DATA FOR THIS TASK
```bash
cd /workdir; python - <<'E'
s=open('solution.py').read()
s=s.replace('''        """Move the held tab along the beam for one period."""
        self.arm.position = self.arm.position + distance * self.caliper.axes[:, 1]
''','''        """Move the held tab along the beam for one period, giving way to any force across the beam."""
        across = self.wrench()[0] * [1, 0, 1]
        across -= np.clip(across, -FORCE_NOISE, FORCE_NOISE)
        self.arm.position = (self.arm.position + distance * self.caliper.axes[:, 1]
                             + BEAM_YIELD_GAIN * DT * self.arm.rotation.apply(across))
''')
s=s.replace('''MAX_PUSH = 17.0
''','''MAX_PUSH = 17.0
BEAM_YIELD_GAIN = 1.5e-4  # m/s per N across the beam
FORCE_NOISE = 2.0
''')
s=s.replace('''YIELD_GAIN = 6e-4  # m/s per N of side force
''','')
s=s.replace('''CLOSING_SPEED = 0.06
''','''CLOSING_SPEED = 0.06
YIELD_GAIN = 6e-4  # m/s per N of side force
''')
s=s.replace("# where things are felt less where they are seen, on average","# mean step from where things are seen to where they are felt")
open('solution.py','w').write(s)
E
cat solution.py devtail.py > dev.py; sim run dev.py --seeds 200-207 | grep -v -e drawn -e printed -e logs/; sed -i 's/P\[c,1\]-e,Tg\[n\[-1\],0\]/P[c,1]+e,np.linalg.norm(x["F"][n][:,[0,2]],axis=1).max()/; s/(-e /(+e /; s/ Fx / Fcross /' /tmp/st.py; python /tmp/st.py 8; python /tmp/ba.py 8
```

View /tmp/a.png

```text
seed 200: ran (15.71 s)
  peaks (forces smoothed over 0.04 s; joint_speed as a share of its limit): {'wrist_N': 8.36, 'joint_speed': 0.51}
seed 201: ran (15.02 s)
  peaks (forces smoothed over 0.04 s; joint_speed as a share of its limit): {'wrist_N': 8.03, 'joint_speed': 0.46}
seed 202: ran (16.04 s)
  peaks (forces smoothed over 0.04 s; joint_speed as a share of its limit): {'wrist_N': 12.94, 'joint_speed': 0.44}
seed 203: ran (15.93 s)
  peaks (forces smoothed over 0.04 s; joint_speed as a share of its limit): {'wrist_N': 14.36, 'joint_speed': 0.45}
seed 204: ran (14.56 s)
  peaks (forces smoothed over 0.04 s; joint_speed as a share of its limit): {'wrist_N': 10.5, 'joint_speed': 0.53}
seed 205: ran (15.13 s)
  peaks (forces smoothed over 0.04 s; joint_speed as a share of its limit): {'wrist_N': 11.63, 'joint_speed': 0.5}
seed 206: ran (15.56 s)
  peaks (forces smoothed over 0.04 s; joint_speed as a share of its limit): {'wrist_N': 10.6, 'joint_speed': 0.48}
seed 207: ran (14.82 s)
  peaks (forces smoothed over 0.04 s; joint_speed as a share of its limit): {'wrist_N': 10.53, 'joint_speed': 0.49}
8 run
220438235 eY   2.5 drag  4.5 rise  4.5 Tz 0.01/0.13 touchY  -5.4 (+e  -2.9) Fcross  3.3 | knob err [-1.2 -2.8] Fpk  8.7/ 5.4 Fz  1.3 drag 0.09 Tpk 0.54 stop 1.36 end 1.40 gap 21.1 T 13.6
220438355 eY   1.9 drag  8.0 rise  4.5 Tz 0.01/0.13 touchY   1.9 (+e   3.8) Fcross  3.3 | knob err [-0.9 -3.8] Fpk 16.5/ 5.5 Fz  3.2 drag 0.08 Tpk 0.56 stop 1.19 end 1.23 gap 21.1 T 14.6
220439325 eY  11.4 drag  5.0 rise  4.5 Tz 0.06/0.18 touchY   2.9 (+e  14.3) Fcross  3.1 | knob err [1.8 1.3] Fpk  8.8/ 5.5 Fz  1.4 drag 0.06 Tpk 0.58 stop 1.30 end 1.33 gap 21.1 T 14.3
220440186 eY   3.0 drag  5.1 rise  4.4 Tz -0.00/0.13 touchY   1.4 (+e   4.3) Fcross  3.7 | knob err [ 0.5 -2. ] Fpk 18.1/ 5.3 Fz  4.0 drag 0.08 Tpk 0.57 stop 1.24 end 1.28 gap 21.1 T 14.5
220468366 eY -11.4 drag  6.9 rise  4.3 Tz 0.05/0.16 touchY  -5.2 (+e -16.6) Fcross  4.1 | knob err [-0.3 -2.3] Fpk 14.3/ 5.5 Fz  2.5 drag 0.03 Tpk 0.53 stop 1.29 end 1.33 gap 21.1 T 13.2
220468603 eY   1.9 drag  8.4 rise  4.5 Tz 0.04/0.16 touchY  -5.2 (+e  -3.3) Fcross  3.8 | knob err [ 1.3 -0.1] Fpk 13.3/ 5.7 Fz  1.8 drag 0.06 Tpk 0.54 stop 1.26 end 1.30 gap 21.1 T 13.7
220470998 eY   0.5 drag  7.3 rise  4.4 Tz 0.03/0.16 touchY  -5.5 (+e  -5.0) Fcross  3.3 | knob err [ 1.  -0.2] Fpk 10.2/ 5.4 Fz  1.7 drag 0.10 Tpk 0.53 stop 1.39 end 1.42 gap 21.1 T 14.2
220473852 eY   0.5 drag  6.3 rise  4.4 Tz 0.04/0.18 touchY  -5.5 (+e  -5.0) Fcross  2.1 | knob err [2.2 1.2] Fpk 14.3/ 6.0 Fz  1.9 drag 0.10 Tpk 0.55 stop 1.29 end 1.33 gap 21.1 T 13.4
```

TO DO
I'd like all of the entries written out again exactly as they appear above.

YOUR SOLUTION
```bash
cd /workdir; python - <<'E'
s=open('solution.py').read()
s=s.replace('''        """Move the held tab along the beam for one period."""
        self.arm.position = self.arm.position + distance * self.caliper.axes[:, 1]
''','''        """Move the held tab along the beam for one period, giving way to any force across the beam."""
        across = self.wrench()[0] * [1, 0, 1]
        across -= np.clip(across, -FORCE_NOISE, FORCE_NOISE)
        self.arm.position = (self.arm.position + distance * self.caliper.axes[:, 1]
                             + BEAM_YIELD_GAIN * DT * self.arm.rotation.apply(across))
''')
s=s.replace('''MAX_PUSH = 17.0
''','''MAX_PUSH = 17.0
BEAM_YIELD_GAIN = 1.5e-4  # m/s per N across the beam
FORCE_NOISE = 2.0
''')
s=s.replace('''YIELD_GAIN = 6e-4  # m/s per N of side force
''','')
s=s.replace('''CLOSING_SPEED = 0.06
''','''CLOSING_SPEED = 0.06
YIELD_GAIN = 6e-4  # m/s per N of side force
''')
s=s.replace("# where things are felt less where they are seen, on average","# mean step from where things are seen to where they are felt")
open('solution.py','w').write(s)
E
cat solution.py devtail.py > dev.py; sim run dev.py --seeds 200-207 | grep -v -e drawn -e printed -e logs/; sed -i 's/P\[c,1\]-e,Tg\[n\[-1\],0\]/P[c,1]+e,np.linalg.norm(x["F"][n][:,[0,2]],axis=1).max()/; s/(-e /(+e /; s/ Fx / Fcross /' /tmp/st.py; python /tmp/st.py 8; python /tmp/ba.py 8
```

View /tmp/a.png

```text
seed 200: ran (15.71 s)
  peaks (forces smoothed over 0.04 s; joint_speed as a share of its limit): {'wrist_N': 8.36, 'joint_speed': 0.51}
seed 201: ran (15.02 s)
  peaks (forces smoothed over 0.04 s; joint_speed as a share of its limit): {'wrist_N': 8.03, 'joint_speed': 0.46}
seed 202: ran (16.04 s)
  peaks (forces smoothed over 0.04 s; joint_speed as a share of its limit): {'wrist_N': 12.94, 'joint_speed': 0.44}
seed 203: ran (15.93 s)
  peaks (forces smoothed over 0.04 s; joint_speed as a share of its limit): {'wrist_N': 14.36, 'joint_speed': 0.45}
seed 204: ran (14.56 s)
  peaks (forces smoothed over 0.04 s; joint_speed as a share of its limit): {'wrist_N': 10.5, 'joint_speed': 0.53}
seed 205: ran (15.13 s)
  peaks (forces smoothed over 0.04 s; joint_speed as a share of its limit): {'wrist_N': 11.63, 'joint_speed': 0.5}
seed 206: ran (15.56 s)
  peaks (forces smoothed over 0.04 s; joint_speed as a share of its limit): {'wrist_N': 10.6, 'joint_speed': 0.48}
seed 207: ran (14.82 s)
  peaks (forces smoothed over 0.04 s; joint_speed as a share of its limit): {'wrist_N': 10.53, 'joint_speed': 0.49}
8 run
220438235 eY   2.5 drag  4.5 rise  4.5 Tz 0.01/0.13 touchY  -5.4 (+e  -2.9) Fcross  3.3 | knob err [-1.2 -2.8] Fpk  8.7/ 5.4 Fz  1.3 drag 0.09 Tpk 0.54 stop 1.36 end 1.40 gap 21.1 T 13.6
220438355 eY   1.9 drag  8.0 rise  4.5 Tz 0.01/0.13 touchY   1.9 (+e   3.8) Fcross  3.3 | knob err [-0.9 -3.8] Fpk 16.5/ 5.5 Fz  3.2 drag 0.08 Tpk 0.56 stop 1.19 end 1.23 gap 21.1 T 14.6
220439325 eY  11.4 drag  5.0 rise  4.5 Tz 0.06/0.18 touchY   2.9 (+e  14.3) Fcross  3.1 | knob err [1.8 1.3] Fpk  8.8/ 5.5 Fz  1.4 drag 0.06 Tpk 0.58 stop 1.30 end 1.33 gap 21.1 T 14.3
220440186 eY   3.0 drag  5.1 rise  4.4 Tz -0.00/0.13 touchY   1.4 (+e   4.3) Fcross  3.7 | knob err [ 0.5 -2. ] Fpk 18.1/ 5.3 Fz  4.0 drag 0.08 Tpk 0.57 stop 1.24 end 1.28 gap 21.1 T 14.5
220468366 eY -11.4 drag  6.9 rise  4.3 Tz 0.05/0.16 touchY  -5.2 (+e -16.6) Fcross  4.1 | knob err [-0.3 -2.3] Fpk 14.3/ 5.5 Fz  2.5 drag 0.03 Tpk 0.53 stop 1.29 end 1.33 gap 21.1 T 13.2
220468603 eY   1.9 drag  8.4 rise  4.5 Tz 0.04/0.16 touchY  -5.2 (+e  -3.3) Fcross  3.8 | knob err [ 1.3 -0.1] Fpk 13.3/ 5.7 Fz  1.8 drag 0.06 Tpk 0.54 stop 1.26 end 1.30 gap 21.1 T 13.7
220470998 eY   0.5 drag  7.3 rise  4.4 Tz 0.03/0.16 touchY  -5.5 (+e  -5.0) Fcross  3.3 | knob err [ 1.  -0.2] Fpk 10.2/ 5.4 Fz  1.7 drag 0.10 Tpk 0.53 stop 1.39 end 1.42 gap 21.1 T 14.2
220473852 eY   0.5 drag  6.3 rise  4.4 Tz 0.04/0.18 touchY  -5.5 (+e  -5.0) Fcross  2.1 | knob err [2.2 1.2] Fpk 14.3/ 6.0 Fz  1.9 drag 0.10 Tpk 0.55 stop 1.29 end 1.33 gap 21.1 T 13.4
```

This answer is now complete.